Unfiltered Story #40280

VA, USA | Unfiltered

Me: Hi, where could I find mouse traps?

Employee: What are they used for?

Me: Uhhh……to catch mice

Unfiltered Story #40271

Peterborough, ON, Canada | Unfiltered

Coworker: *books at least 3 days off every week (including weekends) for months on end*

Manager: *always gives them to her no matter what*

Coworker: “I just don’t understand why [manager] doesn’t give me more shifts…”

Unfiltered Story #40270

USA | Unfiltered

I am an 18 year old, new nursing student at my local college. We are doing our first ever med pass and being a nervous wreck, I make a small error in my dosage calculation. The instructor is pretty laid back.

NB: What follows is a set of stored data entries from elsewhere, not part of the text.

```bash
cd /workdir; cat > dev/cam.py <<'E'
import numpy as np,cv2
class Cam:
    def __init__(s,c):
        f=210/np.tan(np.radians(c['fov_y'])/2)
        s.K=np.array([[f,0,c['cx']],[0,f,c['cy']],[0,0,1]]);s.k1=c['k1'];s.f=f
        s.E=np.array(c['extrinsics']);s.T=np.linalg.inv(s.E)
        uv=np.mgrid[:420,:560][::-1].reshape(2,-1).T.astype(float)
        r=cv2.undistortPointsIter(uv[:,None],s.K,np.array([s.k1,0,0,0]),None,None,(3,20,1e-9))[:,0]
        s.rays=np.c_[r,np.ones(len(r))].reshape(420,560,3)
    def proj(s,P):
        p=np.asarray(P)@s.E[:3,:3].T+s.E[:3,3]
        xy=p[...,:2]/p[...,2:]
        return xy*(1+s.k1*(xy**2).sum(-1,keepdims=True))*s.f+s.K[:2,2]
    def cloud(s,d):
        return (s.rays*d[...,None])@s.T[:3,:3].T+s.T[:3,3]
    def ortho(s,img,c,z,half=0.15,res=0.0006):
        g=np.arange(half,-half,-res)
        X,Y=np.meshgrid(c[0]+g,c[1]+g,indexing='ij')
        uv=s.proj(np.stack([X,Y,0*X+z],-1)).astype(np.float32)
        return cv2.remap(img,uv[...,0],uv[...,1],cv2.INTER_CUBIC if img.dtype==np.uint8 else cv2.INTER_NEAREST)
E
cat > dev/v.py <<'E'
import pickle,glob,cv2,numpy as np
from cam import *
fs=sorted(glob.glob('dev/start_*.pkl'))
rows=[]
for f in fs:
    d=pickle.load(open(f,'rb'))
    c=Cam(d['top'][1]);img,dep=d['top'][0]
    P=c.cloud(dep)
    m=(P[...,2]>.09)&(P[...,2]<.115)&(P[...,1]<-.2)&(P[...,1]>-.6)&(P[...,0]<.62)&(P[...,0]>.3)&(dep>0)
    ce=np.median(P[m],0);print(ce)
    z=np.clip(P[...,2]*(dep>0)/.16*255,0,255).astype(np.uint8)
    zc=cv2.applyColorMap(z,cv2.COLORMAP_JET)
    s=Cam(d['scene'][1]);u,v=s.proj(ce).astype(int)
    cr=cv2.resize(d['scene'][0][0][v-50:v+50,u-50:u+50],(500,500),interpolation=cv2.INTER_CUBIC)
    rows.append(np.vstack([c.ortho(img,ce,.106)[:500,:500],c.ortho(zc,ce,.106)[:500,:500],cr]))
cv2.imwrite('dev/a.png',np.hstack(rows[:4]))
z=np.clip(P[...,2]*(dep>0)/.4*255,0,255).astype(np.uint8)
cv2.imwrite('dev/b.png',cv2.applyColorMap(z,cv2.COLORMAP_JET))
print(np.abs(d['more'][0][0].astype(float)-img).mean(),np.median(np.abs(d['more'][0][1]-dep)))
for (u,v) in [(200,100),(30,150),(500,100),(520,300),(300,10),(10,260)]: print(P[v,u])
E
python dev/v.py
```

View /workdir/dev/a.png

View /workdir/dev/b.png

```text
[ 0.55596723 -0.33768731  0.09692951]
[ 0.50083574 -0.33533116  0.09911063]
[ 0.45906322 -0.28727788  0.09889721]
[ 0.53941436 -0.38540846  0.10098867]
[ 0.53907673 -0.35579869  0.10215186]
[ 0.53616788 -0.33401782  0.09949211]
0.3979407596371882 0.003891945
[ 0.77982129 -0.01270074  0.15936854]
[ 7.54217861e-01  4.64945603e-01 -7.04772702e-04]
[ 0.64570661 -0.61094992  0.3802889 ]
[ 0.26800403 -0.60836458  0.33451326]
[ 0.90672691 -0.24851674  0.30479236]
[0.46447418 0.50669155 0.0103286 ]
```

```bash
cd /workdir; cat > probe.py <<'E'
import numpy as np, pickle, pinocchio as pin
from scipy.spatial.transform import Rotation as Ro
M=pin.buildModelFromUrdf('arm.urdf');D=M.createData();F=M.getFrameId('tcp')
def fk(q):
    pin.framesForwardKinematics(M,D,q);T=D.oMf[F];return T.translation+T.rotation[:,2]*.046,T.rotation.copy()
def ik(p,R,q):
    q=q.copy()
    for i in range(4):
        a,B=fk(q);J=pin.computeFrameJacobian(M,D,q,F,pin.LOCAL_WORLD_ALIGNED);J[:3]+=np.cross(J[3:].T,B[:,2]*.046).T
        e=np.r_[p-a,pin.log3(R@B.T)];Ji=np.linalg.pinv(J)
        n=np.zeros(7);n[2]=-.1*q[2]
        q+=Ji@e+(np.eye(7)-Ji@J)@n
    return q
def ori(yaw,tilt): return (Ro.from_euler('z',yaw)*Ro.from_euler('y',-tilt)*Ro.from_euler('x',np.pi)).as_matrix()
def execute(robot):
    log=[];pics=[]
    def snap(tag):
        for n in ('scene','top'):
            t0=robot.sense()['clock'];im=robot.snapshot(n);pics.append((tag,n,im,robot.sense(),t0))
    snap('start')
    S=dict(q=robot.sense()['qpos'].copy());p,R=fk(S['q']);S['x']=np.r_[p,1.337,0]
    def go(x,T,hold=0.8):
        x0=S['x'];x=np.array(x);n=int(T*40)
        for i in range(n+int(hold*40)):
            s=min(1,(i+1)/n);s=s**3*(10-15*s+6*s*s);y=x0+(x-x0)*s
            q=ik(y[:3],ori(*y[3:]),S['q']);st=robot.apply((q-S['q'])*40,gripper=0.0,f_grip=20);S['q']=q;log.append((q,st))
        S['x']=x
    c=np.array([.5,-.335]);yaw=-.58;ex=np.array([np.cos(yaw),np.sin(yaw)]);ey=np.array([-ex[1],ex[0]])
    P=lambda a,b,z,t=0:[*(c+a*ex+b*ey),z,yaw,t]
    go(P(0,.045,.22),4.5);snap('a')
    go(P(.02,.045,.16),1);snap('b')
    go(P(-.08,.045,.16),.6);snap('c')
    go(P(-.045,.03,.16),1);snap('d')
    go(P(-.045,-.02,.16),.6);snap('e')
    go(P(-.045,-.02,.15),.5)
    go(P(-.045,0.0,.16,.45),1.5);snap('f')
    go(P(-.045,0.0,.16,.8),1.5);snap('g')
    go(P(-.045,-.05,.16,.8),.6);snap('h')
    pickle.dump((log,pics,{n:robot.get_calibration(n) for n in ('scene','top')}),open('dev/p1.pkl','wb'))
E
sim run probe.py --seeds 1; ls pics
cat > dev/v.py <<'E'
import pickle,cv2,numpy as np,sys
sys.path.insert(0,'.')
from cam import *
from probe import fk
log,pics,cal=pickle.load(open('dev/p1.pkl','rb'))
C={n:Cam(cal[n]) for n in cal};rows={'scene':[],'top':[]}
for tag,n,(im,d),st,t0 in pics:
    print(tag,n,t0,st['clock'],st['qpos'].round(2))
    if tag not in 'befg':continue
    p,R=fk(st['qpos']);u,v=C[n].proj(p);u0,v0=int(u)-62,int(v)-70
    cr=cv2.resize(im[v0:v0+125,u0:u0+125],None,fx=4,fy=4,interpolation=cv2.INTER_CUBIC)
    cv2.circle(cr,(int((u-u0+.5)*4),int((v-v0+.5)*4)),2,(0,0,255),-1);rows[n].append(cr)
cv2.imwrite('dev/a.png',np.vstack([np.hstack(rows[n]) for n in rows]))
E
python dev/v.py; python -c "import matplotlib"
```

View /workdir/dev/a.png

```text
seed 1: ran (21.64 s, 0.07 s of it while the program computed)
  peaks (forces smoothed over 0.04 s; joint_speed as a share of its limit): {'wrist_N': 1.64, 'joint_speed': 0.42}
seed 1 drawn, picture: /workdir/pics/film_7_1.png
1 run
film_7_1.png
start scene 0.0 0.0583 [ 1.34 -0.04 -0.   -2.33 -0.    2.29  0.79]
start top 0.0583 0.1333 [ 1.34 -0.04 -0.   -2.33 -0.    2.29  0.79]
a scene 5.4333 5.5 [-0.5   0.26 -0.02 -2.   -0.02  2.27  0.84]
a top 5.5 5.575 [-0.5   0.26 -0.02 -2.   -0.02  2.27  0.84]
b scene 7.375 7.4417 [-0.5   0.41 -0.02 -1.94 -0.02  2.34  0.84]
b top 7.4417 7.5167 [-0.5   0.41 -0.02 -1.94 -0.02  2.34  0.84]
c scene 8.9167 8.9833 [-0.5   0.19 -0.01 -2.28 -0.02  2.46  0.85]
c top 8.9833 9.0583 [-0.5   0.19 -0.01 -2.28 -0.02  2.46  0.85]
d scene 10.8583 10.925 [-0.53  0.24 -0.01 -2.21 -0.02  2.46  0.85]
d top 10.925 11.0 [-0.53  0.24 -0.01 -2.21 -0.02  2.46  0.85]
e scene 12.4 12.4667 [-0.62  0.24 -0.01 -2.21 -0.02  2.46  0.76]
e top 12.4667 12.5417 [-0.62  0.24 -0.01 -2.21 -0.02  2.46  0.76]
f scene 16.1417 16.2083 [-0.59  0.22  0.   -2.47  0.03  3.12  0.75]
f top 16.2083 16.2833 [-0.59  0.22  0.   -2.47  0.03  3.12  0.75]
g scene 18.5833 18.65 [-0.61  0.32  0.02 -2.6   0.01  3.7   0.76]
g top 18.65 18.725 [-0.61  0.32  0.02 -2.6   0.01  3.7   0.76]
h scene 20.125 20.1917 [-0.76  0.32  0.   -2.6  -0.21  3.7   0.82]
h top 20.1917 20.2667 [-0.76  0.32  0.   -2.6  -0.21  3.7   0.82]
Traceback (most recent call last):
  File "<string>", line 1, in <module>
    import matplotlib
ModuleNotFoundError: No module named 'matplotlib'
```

Me: “I will give half a tablet.”

Instructor: “Who in the world taught you how to do math?!”

Me: “Your mom.”

He looks at me like I am insane before realizing that I graduated from the high school his mother teaches math at. Yes, she really did teach me Algebra 1. We had a good laugh about it.

Unfiltered Story #40269

Arlington, Tx | Unfiltered

I work during the night shift with one of my co-workers since its our big shipment coming in. There was a drunk guy outside staring at the window when out of no where he starts to talk to it in a deep conversation. Me and my co-worker look at each other confused. Then he walks away. Hours pass when the drunk guy comes back out of no where he comes up to me and says, “Not being gay or nothing but we guys need to touch our self everyday just to feel good, you know?” I look at my co-worker and start laughing. I told my other co-workers about it and it becomes a funny story for the next month.

Unfiltered Story #40278

Stillwater, OK, USA | Unfiltered

(While waiting on my boyfriend to get a haircut, two men enter the salon speaking a different language. This is nothing unusual to me since the university in town has many international students. One later gets called back to get a haircut and I overhear this exchange:)

Hair Dresser: “so where are you two from?”

Customer: “We’re from South Africa.”

Hair Dresser: “Ooooh, are you guys here with the circus?”

(There’s not even a circus in town, to my knowledge)

Customer: “No we go to school here.”

(Thankfully, he didn’t seem upset, but maybe a little confused as to how someone could say such a thing!)